Tomatoes are growing quickly and strongly.  there are 3 shelves full like this plus one with spares for friends

Tomatoes are growing quickly and strongly. there are 3 shelves full like this plus one with spares for friends

If I manage to make more space available soon I will plant a few tomatoes into the soil in the greenhouse to hope for a few early tomatoes or maybe this year I will experiment with putting some in large pots and allow them to produce just two or three trusses.  I said I would do that last year but in the end I just let them grow.
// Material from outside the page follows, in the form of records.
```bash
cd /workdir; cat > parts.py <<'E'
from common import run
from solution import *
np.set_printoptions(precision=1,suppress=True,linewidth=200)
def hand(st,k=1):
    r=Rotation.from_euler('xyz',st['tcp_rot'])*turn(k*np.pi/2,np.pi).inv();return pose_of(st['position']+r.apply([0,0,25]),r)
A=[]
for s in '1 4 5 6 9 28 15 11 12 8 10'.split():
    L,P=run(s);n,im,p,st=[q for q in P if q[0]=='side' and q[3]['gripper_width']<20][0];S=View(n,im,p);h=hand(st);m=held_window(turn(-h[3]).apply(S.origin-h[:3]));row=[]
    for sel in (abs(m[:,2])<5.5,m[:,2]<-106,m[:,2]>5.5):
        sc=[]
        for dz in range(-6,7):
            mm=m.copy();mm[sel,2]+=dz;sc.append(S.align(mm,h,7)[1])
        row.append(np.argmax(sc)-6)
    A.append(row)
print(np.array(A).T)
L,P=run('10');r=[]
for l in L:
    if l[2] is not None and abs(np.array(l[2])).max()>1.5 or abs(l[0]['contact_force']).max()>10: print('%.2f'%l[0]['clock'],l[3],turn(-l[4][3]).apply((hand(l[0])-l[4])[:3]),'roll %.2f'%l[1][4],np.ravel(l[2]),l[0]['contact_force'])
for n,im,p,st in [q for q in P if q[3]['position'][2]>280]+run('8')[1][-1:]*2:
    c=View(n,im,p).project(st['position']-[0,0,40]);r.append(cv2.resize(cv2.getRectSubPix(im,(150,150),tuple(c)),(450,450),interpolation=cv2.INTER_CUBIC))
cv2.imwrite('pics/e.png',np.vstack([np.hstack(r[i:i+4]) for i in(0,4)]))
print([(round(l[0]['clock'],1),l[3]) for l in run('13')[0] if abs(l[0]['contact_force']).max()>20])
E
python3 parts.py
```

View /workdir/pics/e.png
Peppers and aubergines are growing incredibly slowly

Peppers and aubergines are growing incredibly slowly

Salad crops are still going strong

Salad crops are still going strong with more tomatoes on the top shelf

Some salad crops have been planted outside and others have now grown and are being cropped now; I was able to have all my own salad leaves for several meals for large numbers of people over the past couple of weeks.  I am very happy with the quantity of salad leaves that can be grown in a relatively small space.  I’ve been picking leaves since about November and this is certainly one of the most productive crops to grow plus I haven’t bought any salad at all since the end of last summer.  I need to find a way of continuing the production during summer, usually the heat makes it impossible after about mid-June.  I have a very small area shaded with netting and will try to continue to repeat sow several of the salad varieties there.  It must be possible because you can buy salad all year in the shops and much of it is local so it must be grown in shade tunnels, maybe I could even make a raised bed with a small shade tunnel over it?????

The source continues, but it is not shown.